Import duty on gold and silver was reduced from 12.5% to 7.5% in the budget by the government and cess of additional 2.5% was imposed. Even though prices have not shown much change, industry experts believe that this has given a boost to the formal economy in the gold and silver market and the increase in imports may be the result.
It will also be important to understand how much of the gold imported was to be exported back.
Its effect on the economy too
Higher import of gold also affects the import bill. Trade deficit will increase if imports increase, which affects foreign exchange reserves. If the gold import remains high in the coming days, then the pressure on the rupee can be seen.

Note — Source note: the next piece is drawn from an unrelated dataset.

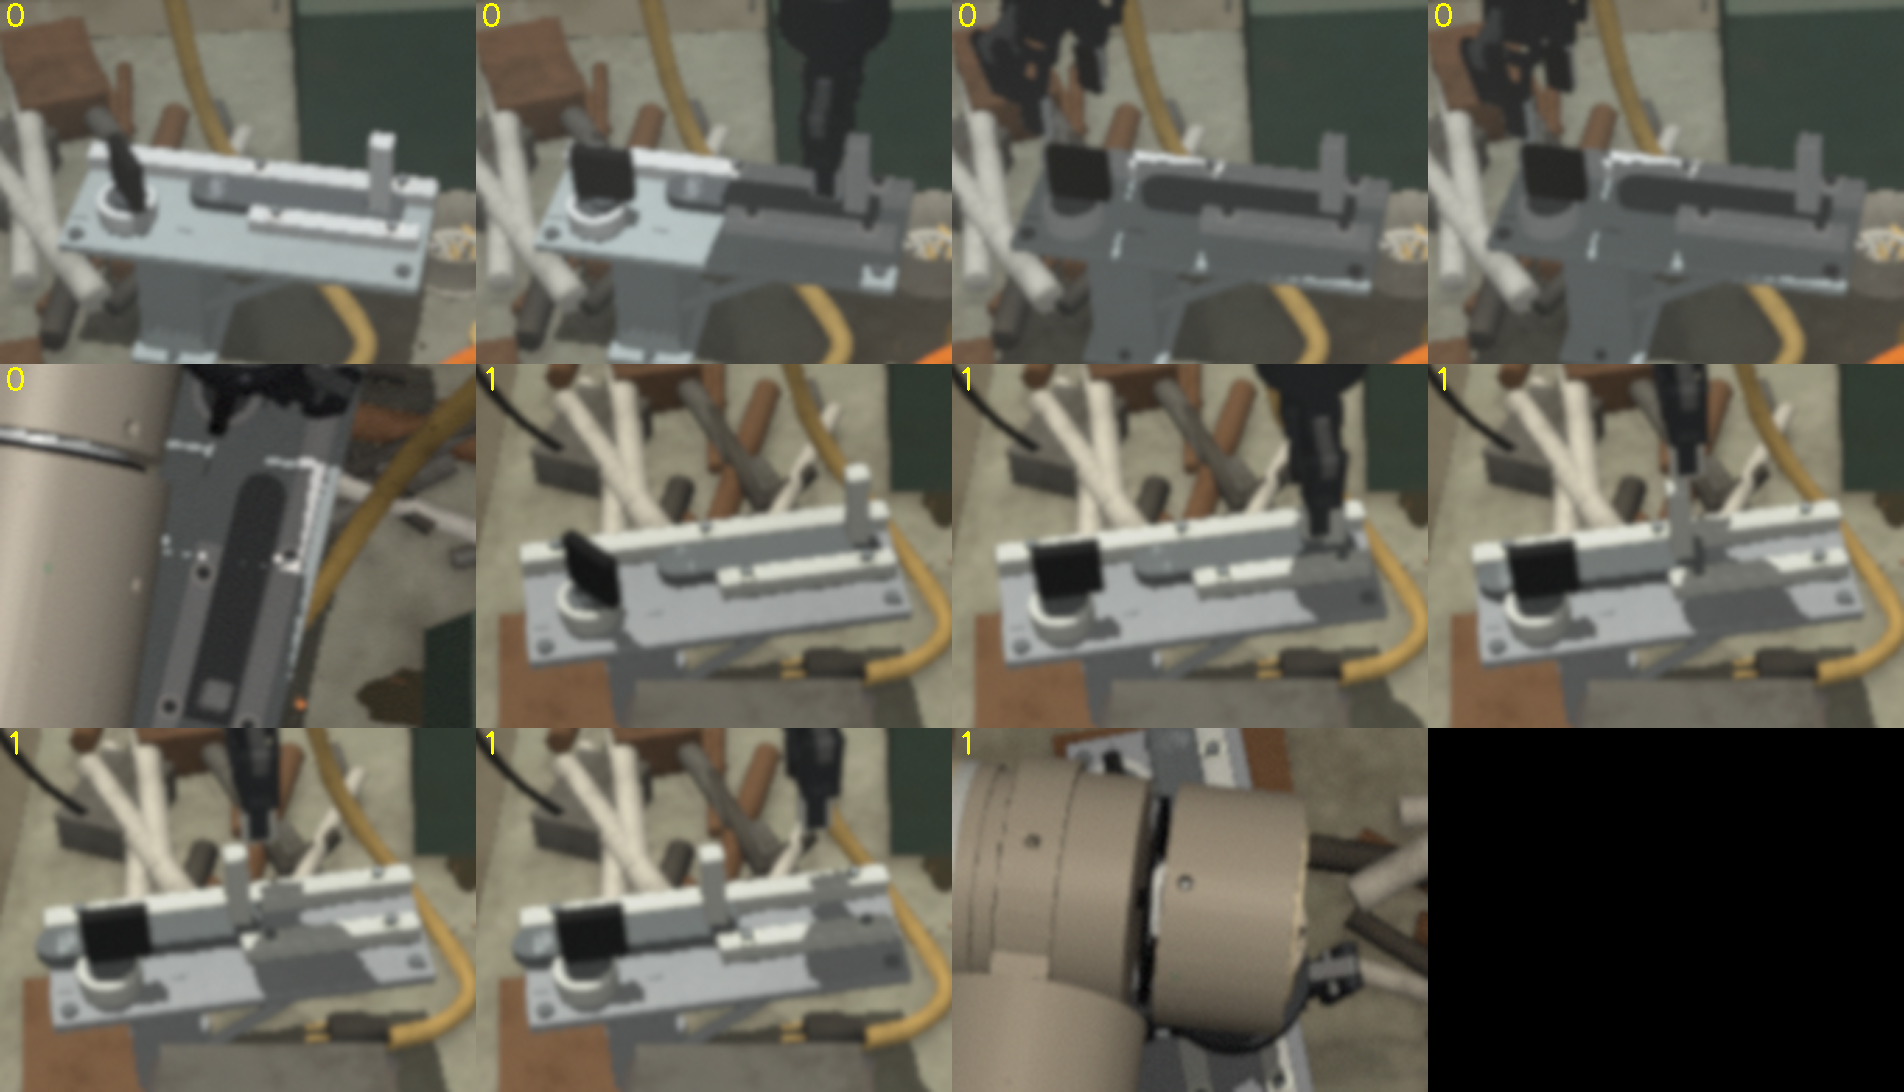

The boom in demand for this gold is also being compared to the situation in 2011-13. Due to high inflation and low interest rates, the real interest rate for people had become negative. In such a situation, investors had increased investment in assets like gold. If this happens again, to increase household savings, one has to consider increasing the interest rate, which can affect the pace of the economy. Keeping in mind the government’s plan to raise money from the market, the situation of increasing interest rate may become even more difficult.
These are the estimates regarding gold prices
Currently, there are many reasons for the relatively low price of gold. With the increase in bond yields, people are left with attractive new investment options. Discussion of bitcoin and other cryptocurrencies as store of value has also impacted gold prices.
In the recovering economy from Corona, gold prices fell short of the expectation of a faster recovery. However, in the coming days it is expected that under normal circumstances, the price of gold will rise again. Most of the brokerage houses have positive estimates for Yellow Metal this financial year. From the perspective of diversifying the portfolio, it is considered good to keep 10% -15% of the investment in gold.
Last week, there was a slight rise in gold prices in the international market. Gold on MCX has also crossed 45,400 from its recent low of 44,100.